A constructive trust may arise where there is a breach of a confidential relationship which lies at the heart of a transaction, or it may result where fraud or misrepresentation are present: Restatement (2d) Trusts, §44 l(a)(b). Whenever a confidential relationship exists and is abused, the law will charge a party who obtained title to property pursuant to such abuse with a constructive trust: Silver v. Silver, 421 Pa. 533 (1966). A confidential relationship is not limited to any particular association of parties, but exists whenever one occupies toward another such a position of advisor or counselor as reasonably to inspire confidence that he (she) [169]*169will act in good faith for the other’s interest: Foster v. Schmitt, 429 Pa. 102 (1968). It is apparent defendant occupied such a confidential position with respect to plaintiff as would inspire his confidence that she would act in good faith and in his best interests. The exigencies of his job required that plaintiff trust his wife with their financial matters.
Mr. Justice Jones, in Shapiro v. Shapiro, supra, 128, observed:
“The instant record portrays not simply the normal display of confidence of a wife in her husband but of a wife who trusted to the extreme her husband in handling her business affairs and in the conduct of commercial transactions . . . The chancellor found — with evidentiary basis — that she allowed the husband to use and supervise her property because she relied on his business judgment, honesty and integrity and placed her faith in him as her agent and fiduciary.”

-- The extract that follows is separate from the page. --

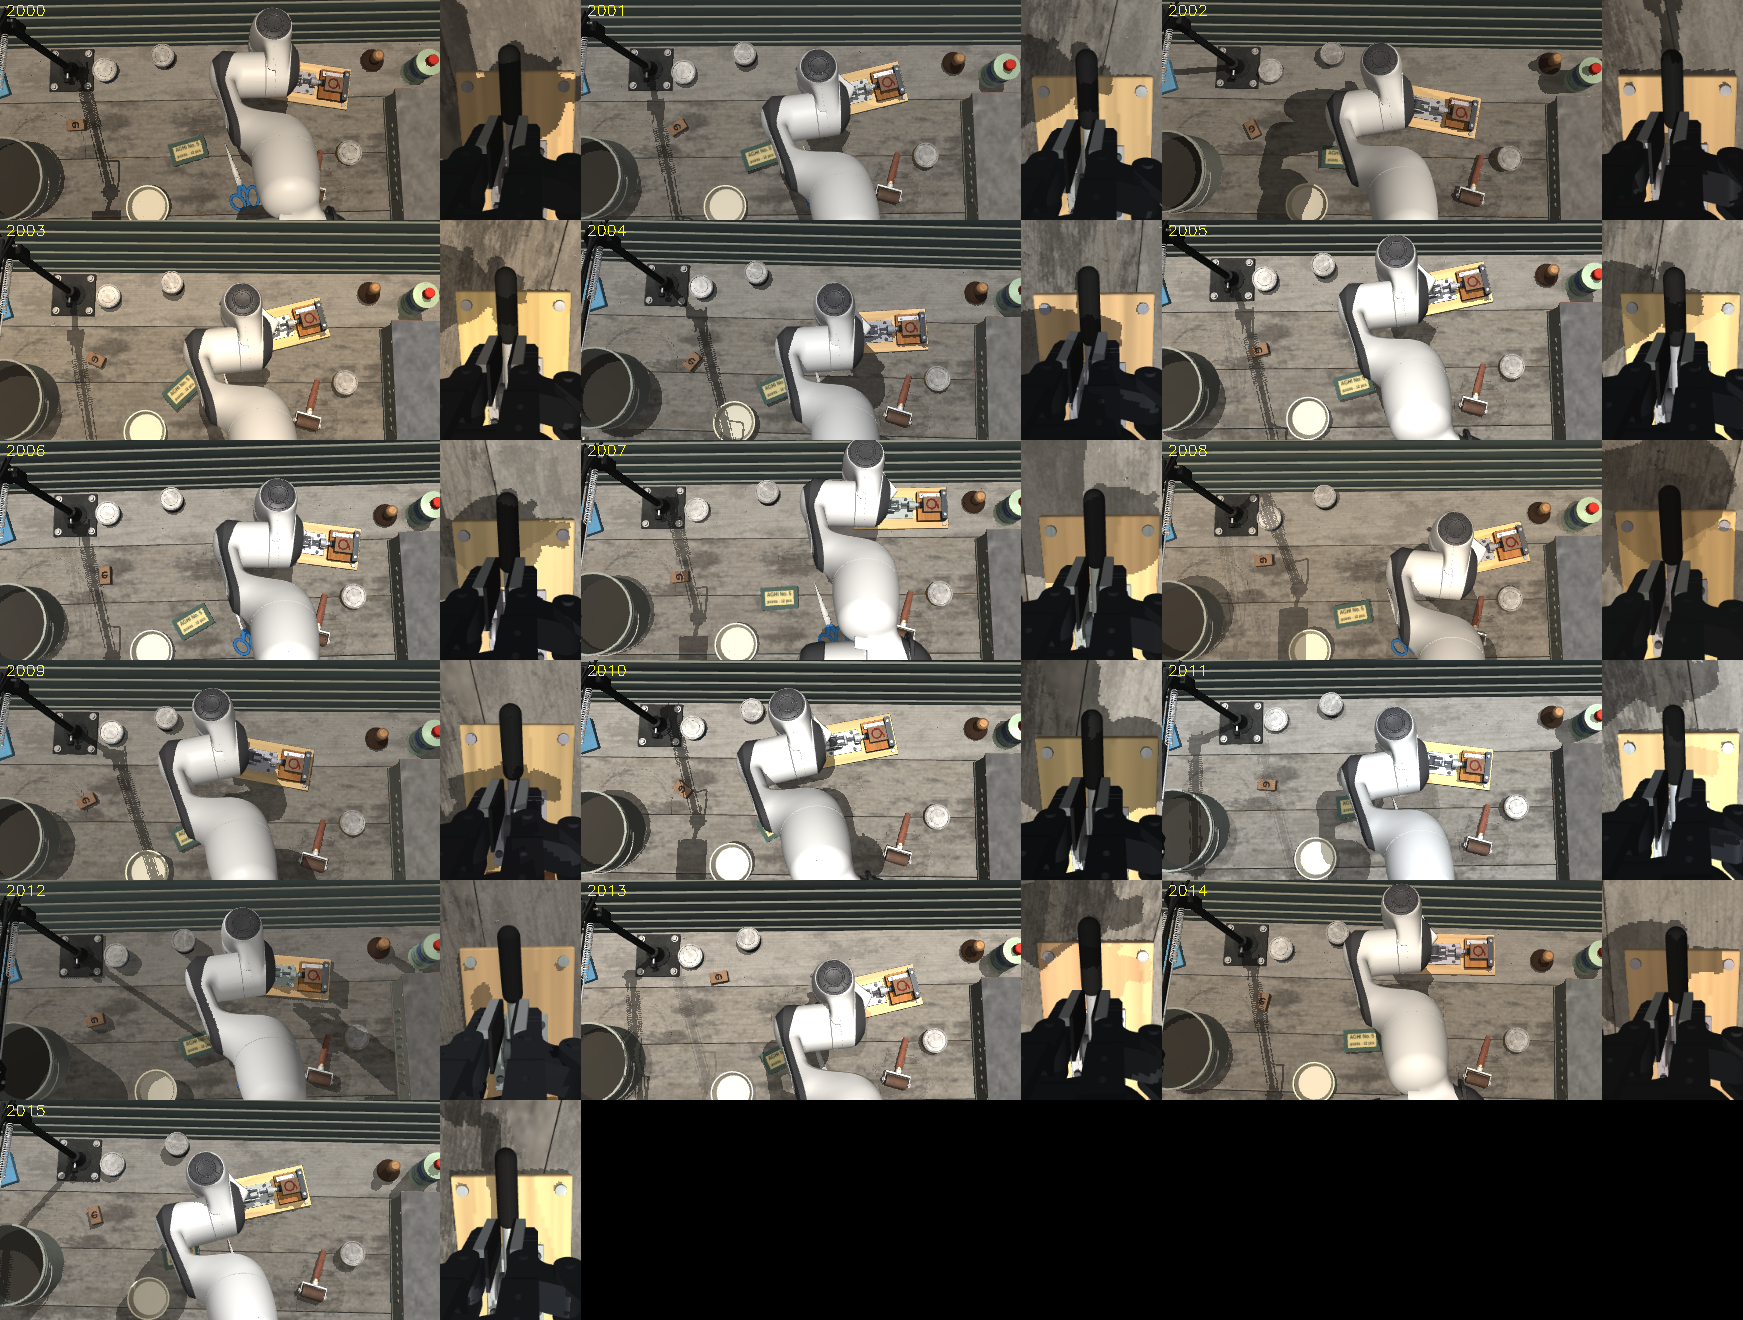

In this controversy, the converse is true. Frank B. Mogavero relied entirely upon his wife’s advice and judgment in handling the couple’s business affairs only to discover that she calculatingly deceived and defrauded him. This court has no alternative than to declare the subject transactions null and void.
DECREE NISI
And now, June 26, 1970, the deed of indenture dated March 23, 1968, and recorded in the Office for the Recording of Deeds in and for Montgomery County, Pa., in Deed Book No. 3507, page 956, et seq., on April 17, 1968, is declared null and viod, and the transfer of the Oldsmobile automobile of even date is likewise declared to be null and void, and Genevieve F. Mogavero Hennessey is declared to be a trustee ex maleficio of 1404 Remington Road, Lower Merion [170]*170Township, this county, and of the Oldsmobile automobile, holding the same for the benefit of plaintiff, Frank B. Mogavero, as his interest may appear as a tenant by the entirety subject to the subsequent divorce of plaintiff and defendant.
The writer expressly exempts the Sandy Street Court House Annex.